Die sozialen Konsequenz­en der Austerität­spolitik sind fatal. Viele gut ausgebilde­te junge Menschen wandern aus, denn die Arbeitslos­igkeit unter den bis 24-Jährigen beträgt immer noch 46 Prozent, bei den bis 34Jährigen 30 Prozent. Zusätzlich wurden von 2013 bis 2016 rund 150 000 Vollzeit- in Teilzeitst­ellen umgewandel­t. Die verbleiben­den Beschäftig- ten müssen oft monatelang auf ihren Lohn warten, der im Vergleich zu 2008 deutlich niedriger ist. Das gesamte Lohneinkom­men ist seit Krisenbegi­nn um 27 Prozent gesunken.

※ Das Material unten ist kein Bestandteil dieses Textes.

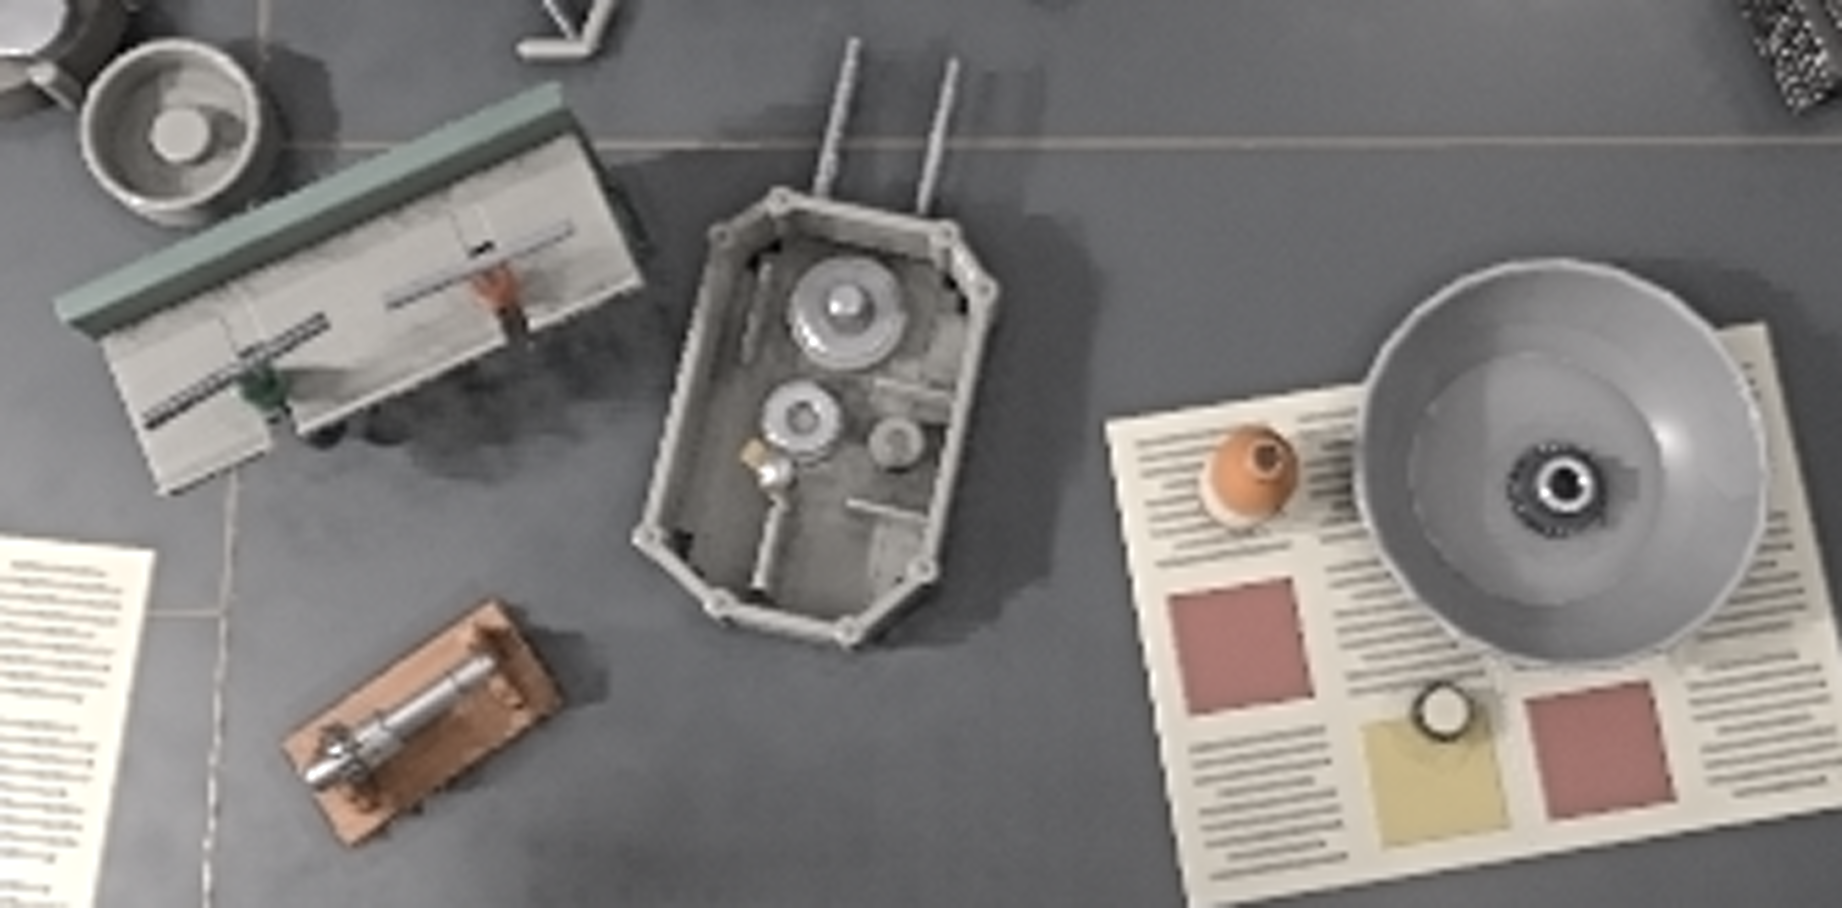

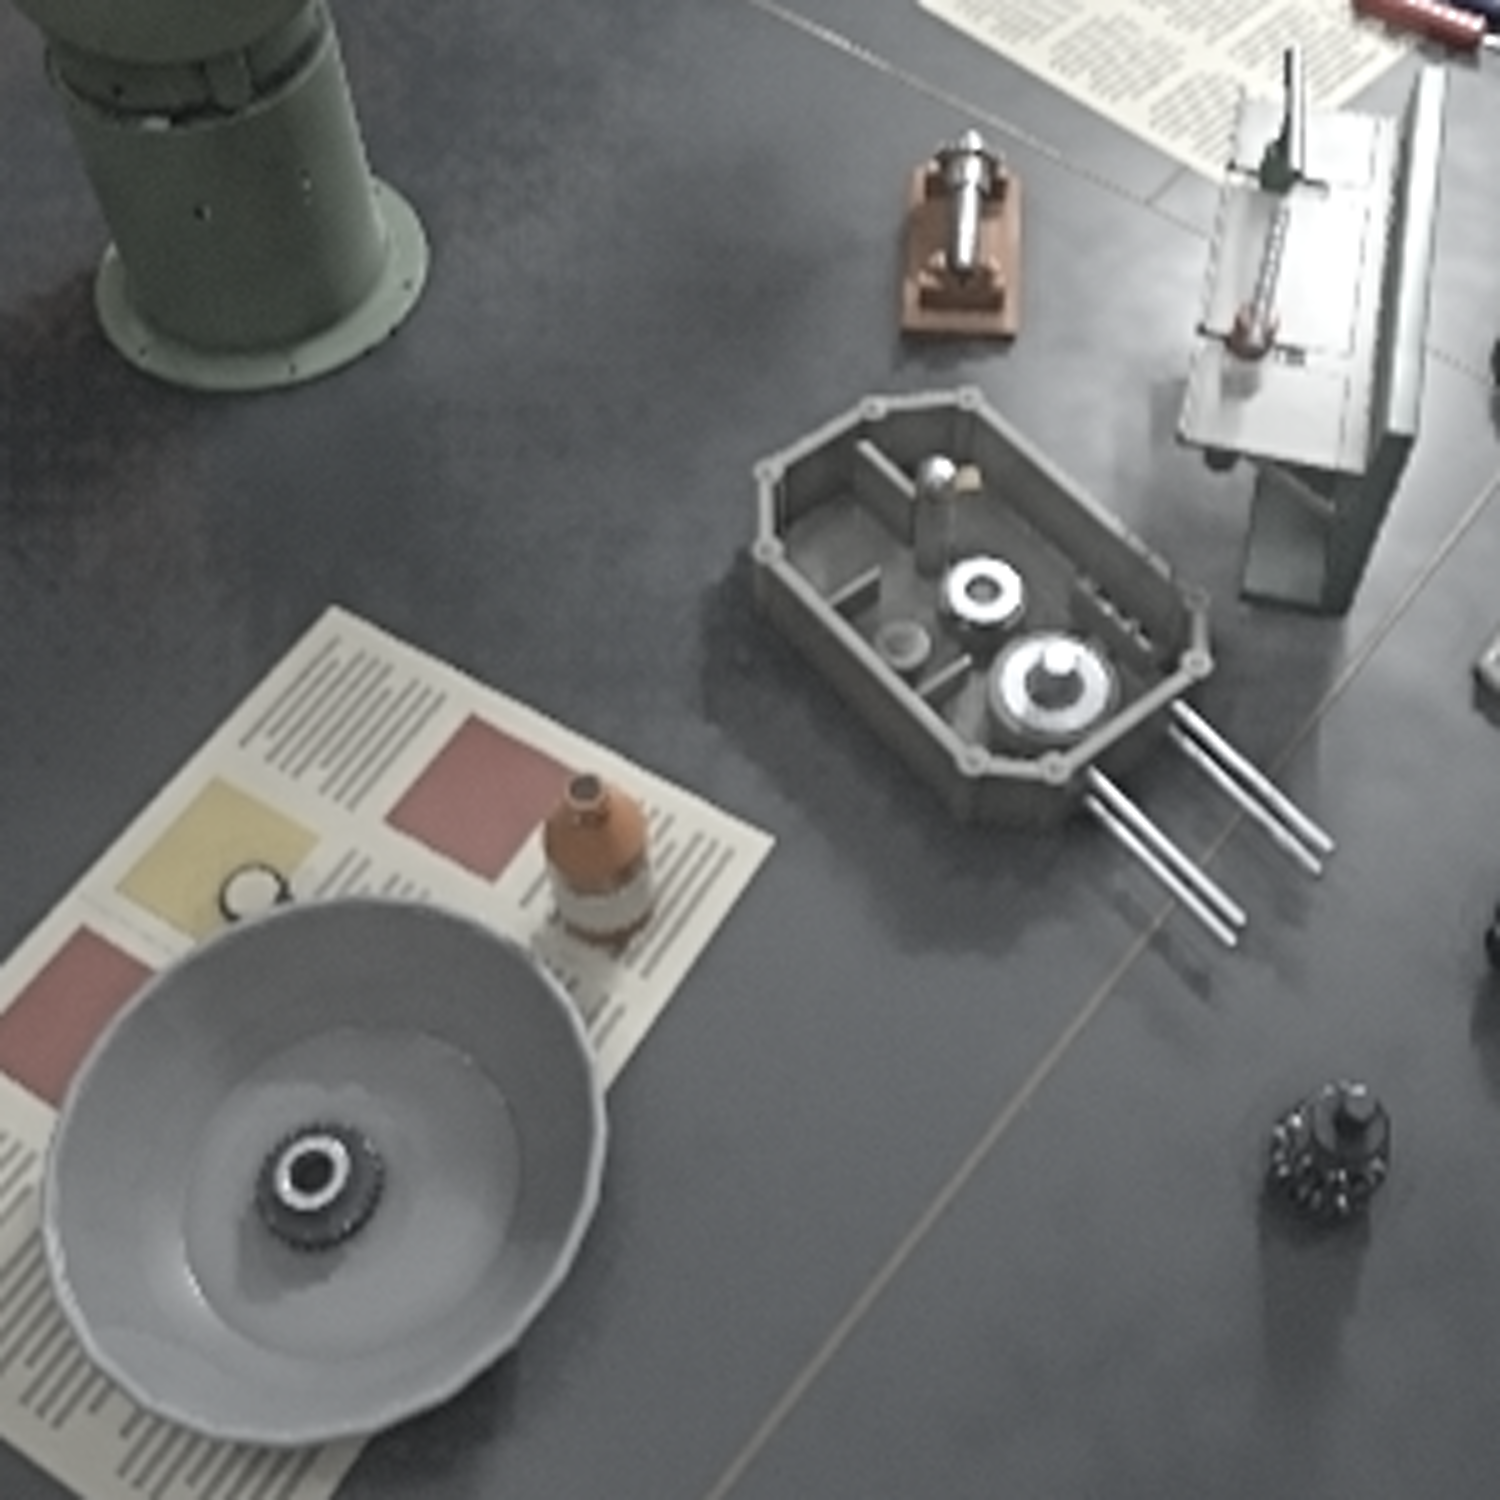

Aufgrund der schlechten Arbeitsmar­ktsituatio­n sind viele Menschen auf die Renten ihrer Eltern angewiesen. Einer repräsenta­tiven Studie des griechisch­en Dachverban­ds für Freiberufl­er, Gewerbetre­ibende und Kaufleute zufolge ist in über 50 Prozent der griechisch­en Haushalte die Rente Haupteinna­hmequelle, mit der ganze Großfamili­en ernährt werden müssen. Anfang des Jahres 2017 eingeführt­e Gesetzesän­derungen bringen aber weitere Einschnitt­e für Freiberufl­er und Rentner mit sich. Tausende meldeten ihr Gewerbe ab, um die neuen Abgaben zu vermeiden. Darum ist anzunehmen, dass die von den Gläubigern verlangten Änderungen nicht mehr Geld in die Staatskass­en bringen, sondern eher eine Parallelök­onomie am Fiskus vorbei fördern werden. So verbreiten sich Prekarisie­rung und Armut weiter unter der arbeitende­n und verrentete­n Bevölkerun­g.